No dia 3 de Maio Portugal vai juntar-se a outros países para comemorar o dia mundial de algo que, no reino lusitano, está em vias de extinção: a Liberdade de Imprensa.
Nem todos, como é óbvio assim pensam. Para além da minha débil experiência profissional (só ando nisto há 36 anos), faço contas aos jornalistas desempregados, aos que mudaram de profissão, aos que estando no activo estão na prateleira, aos que tendo emprego estão desempregados, aos que adoptaram uma coluna vertebral amovível, aos que se filiaram no partido para garantir o emprego, aos que em vez de erectos andam de cócoras, aos que por um prato de lentilhas dizem ámen a tudo.
"Se há coisa que não falta em Portugal é liberdade de expressão," garantiu João Marcelino, director do Diário de Notícias, na Comissão de Ética, Sociedade e Cultura na Assembleia da República.
Sim, é verdade. O que falta, e neste caso João Marcelino passou ao lado, é liberdade de Imprensa. São coisas diferentes mas, como mandam as regras da sobrevivência, dá sempre jeito confundir a obra-prima do Mestre com a prima do mestre de obras.

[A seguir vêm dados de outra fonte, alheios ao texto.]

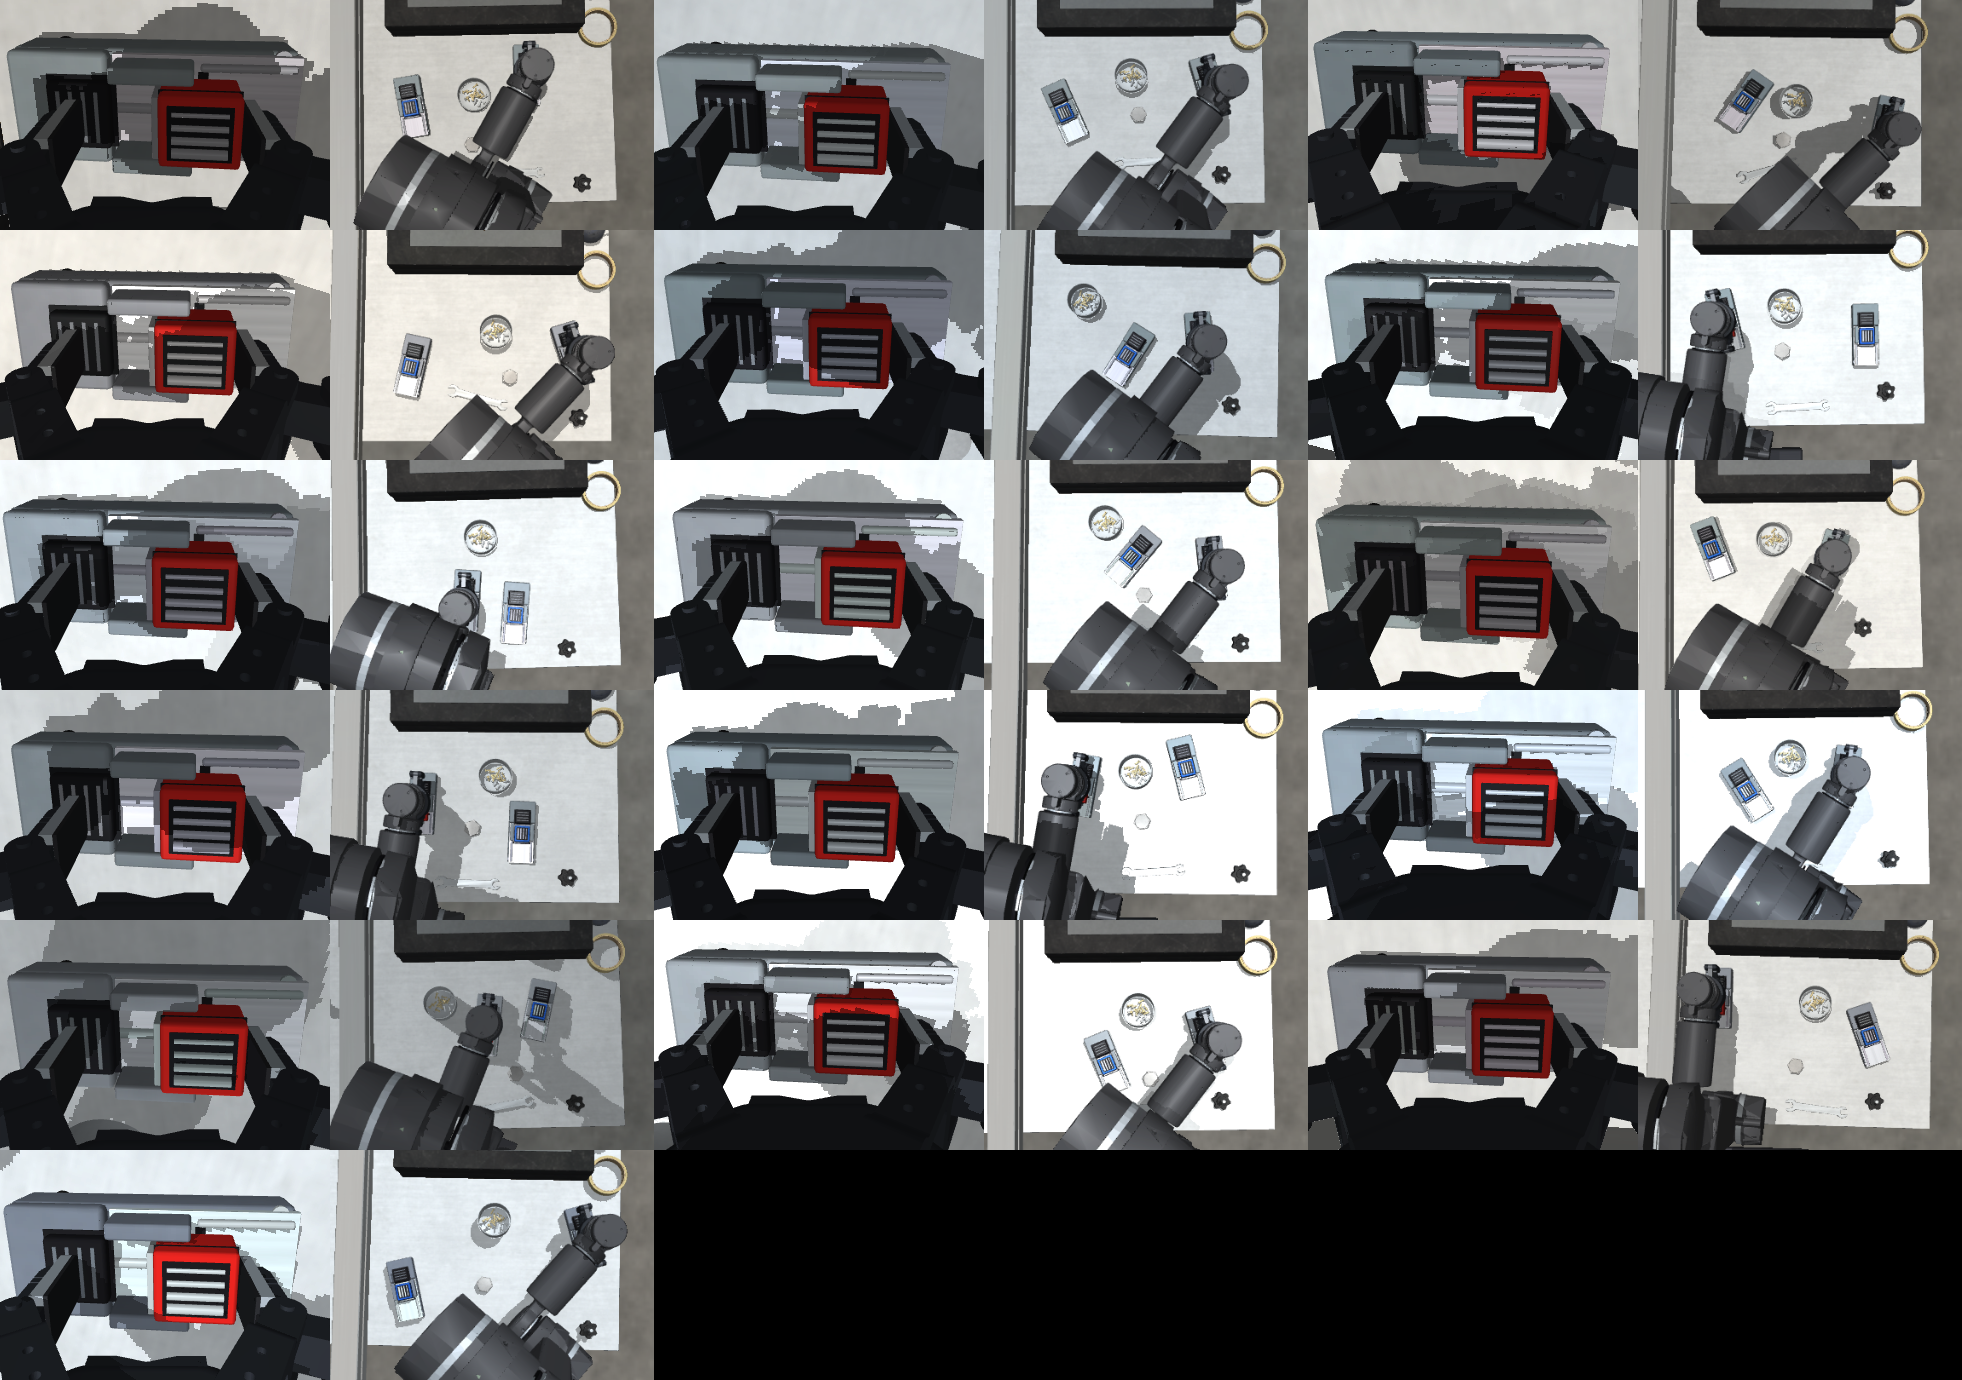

Quanto ao tão falado mas pouco aprofundado caso de um alegado plano do Governo para controlar a comunicação social, João Marcelino garantiu não ter conhecimento de nada. E considerou que se tal plano existisse "seria muito pouco inteligente numa democracia como a portuguesa" até porque "todas as tentativas acabam sempre a descoberto".
Não saber de nada é, aliás, uma regra de ouro na produção de conteúdos, que não no Jornalismo. No Jornalismo se um jornalista – aprendia-se – não procura saber o que se passa, é um imbecil. Se sabe o que se passa e se cala, é um criminoso. Sempre existiram, é verdade, imbecis e criminosos. Mas nunca, como agora, ser imbecil e criminoso é condição sine qua non para ser “jornalista” mas, sobretudo, para ser director.
Já relativamente a pressões do Governo sobre os órgãos de comunicação social, João Marcelino admitiu na mesma audição que as do Executivo de José Sócrates não são muito diferentes das de outros governos. "Mas se a pergunta é se alguma vez me senti pressionado, a resposta é não."
É óbvio que os directores dos jornais não são pressionados... pelos governos, até porque quem manda nos órgãos de comunicação social são os seus donos. O problema está em que os governos gostam de ser donos dos donos... dos jornais.
Assim sendo, assim é em muitos casos, a pressão é exerciada por múltiplas vias (directas, publicitárias, bancárias etc.) junto dos patrões e não dos mercenários que estes têm decorativamente nos cargos de direcção.
Como bem sabe João Marcelino e faz questão de o dizer, o primeiro-ministro não controla, nem quer controlar, nenhum órgão de comunicação social, não influencia matérias jornalísticas, gosta de todos os jornalistas e até incentiva aqueles que discordam das suas ideias...
Por alguma razão, quando em 2004 chegou à liderança do PS, José Sócrates jurou a pés juntos que a liberdade de imprensa era para si sagrada...
Segundo a organização internacional não-governamental Repórteres Sem Fronteiras (RSF), que claramente nada percebe da poda, a liberdade de imprensa em Portugal diminuiu, registando uma queda do 16º para o 30º lugar na lista dos países que mais respeitam o trabalho dos jornalistas.
Portugal (ainda) não está ao nível do Brasil (71º), Moçambique (83º), Guiné-Bissau (92º), Angola (119º) ou Timor-Leste (74º). Mas para lá caminha, mesmo quando os directores dos órgão de comunicação social dizem o contrário.
E dizem o contrário porque muitos deles não passam de mercenários que, para além de terem coluna vertebral amovível e de gostarem de estar de pé perante os seus súbditos e de joelhos perante o poder, não sabem ler nem escrever.
Por outras palavras, como diria o Mário Crespo, o poder quer que os jornalistas perguntem não o que o Estado/país/bordel pode fazer por eles, mas sim o que eles podem fazer pelo bordel/país/Estado.
E o que melhor podem fazer é aceitar que para serem um dia directores de um jornal têm de ser criados do poder. A bem da nação, está bem de ver.